Typografische Veränderungen


So wie Mode ist auch Typografie, die Gestaltung von Drucksachen, ein Spiegelbild ihrer Zeit. Am Beispiel des führenden Solinger Medienhauses, B. Boll, Verlag des Solinger Tageblatts, lässt sich dies gut ablesen:

 

1954

Der Schriftzug ist zwar einer Handschrift (Feder) nachempfunden, insgesamt aber "modernisiert"; der Briefkopf drückt viel Selbstbewusstsein aus, auch durch die ausschließliche Verwendung von Versalien (Großbuchstaben)

 

 

1954

Die Rechnung aus der Zeitungsabteilung dominiert ebenfalls durch den Schriftzug als Markenzeichen und ahmt den Zeitungskopf nach. Typisch für diese Zeit ist die Verwendung von Linien (Kästen) für Rechnungsnummern.

 

Und: während die "werbliche" = gewerbliche Druckerei sich Farbe erlaubt, wird der schnöden Buchhaltung nur ein Schwarzweiß gegönnt. Immerhin auf farbigem Papier.

 

 

1961

"Rationalisierung" ist angesagt; alles "Verschwenderische" wird minimiert. Das Spielen mit dem Zeilenfall (unterhalb des Firmennamens) ist typisch für die Periode.

 

 

Man ahnt die Vorläufer der EDV: irgendwie sieht dieses Blatt nach (für damalige Zeit hochmoderne) Buchungsmaschine aus. Der Schriftzug ist zwar noch "altdeutsch", aber offen (= leichter) und die rennenden Boten nehmen voraus, was 40 Jahre später in den Medien Prinzip geworden ist: Schnelligkeit ist alles.

 

1994

Vielfalt hält Einzug. Typisch sind diese "Aufzählungslisten" für die Periode, weil einzelne Begriffe ("Zeitung", "Druckerei") nicht mehr den Kern (das core-business) eines Unternehmens und seiner Leistungen treffen.

 

 

heute

So präsentiert sich heute das Medienhaus B. Boll im Internet:

Drucken ist zwar noch "angesagt", aber das Internet und andere Medien werden mehr und mehr zum Maß aller Dinge.

 



     


Schon immer - seit es denn die "Kunst der Typographie" (siehe Schwitters) gab, haben sich Menschen mit ihr auseinander gesetzt und sie positiv gewürdigt. Satz, also die Gestaltung von Worten = Schrift in der Fläche ist nicht banal und nebensächlich. Sie ist, was das bekannte Sprichwort über die Menschen sagt: "Wie Du kommst gegangen, so wirst Du auch empfangen"
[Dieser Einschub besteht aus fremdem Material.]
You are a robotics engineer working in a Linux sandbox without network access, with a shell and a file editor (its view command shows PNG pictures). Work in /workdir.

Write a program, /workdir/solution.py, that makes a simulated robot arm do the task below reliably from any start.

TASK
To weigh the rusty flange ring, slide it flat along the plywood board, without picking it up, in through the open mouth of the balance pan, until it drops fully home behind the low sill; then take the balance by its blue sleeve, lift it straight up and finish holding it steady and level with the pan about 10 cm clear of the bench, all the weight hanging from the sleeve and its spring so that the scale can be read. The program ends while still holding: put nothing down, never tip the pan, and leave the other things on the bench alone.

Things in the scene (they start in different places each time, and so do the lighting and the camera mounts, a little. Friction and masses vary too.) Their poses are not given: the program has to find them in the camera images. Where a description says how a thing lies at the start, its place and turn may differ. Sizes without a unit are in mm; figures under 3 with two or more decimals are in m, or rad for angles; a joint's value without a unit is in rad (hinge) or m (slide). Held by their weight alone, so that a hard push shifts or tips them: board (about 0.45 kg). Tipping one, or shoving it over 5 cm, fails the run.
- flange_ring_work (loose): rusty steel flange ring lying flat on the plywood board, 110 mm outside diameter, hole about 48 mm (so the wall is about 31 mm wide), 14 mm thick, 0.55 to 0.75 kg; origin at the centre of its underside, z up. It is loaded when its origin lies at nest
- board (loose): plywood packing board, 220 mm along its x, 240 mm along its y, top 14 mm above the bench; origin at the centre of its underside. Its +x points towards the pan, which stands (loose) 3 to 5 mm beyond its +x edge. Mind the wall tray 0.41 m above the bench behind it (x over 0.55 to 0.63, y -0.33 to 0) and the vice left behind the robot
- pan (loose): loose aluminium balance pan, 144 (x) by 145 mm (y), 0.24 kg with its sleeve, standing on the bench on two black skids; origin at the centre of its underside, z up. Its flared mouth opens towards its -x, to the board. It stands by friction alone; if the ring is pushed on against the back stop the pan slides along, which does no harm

"Typographie braucht Schrift" — Max Caflish
"Schrift braucht Typographie" — Prof. Wilberg
"Gesegnet sei, wer die Schrift erfand" — Jean Paul
"Des Lebens eigentlichen Anfang macht die Schrift" — Friedrich von Schiller
"Wer kein Auge hat für die Schrift, kann auch den Satz nicht würdigen" — Jessen
"Typographie kann unter Umständen Kunst sein." — Kurt Schwitters

 

 

 

Typographie ist aber – wie alle anderen gestaltenden Künste auch – in erster Linie Zeitgeist. Sie drückt den Geschmack der Zeit aus und überhöht die Elemente ähnlich wie oftmals die Architektur.

 

Erinnert an Arabesken, ein wenig noch an die Buchmalerei des Mittelalters, ist zwar schon strenge Form – aber dennoch auch verspielt.

 

 
 

 

 

Die strenge Form des Jugendstils, der in Fortsetzung der geometrischen Grundideen dann im Bauhaus seinen Höhepunkt fand. Zwei geradezu klassische Gestaltungen für diese Ära vor rund 100 Jahren.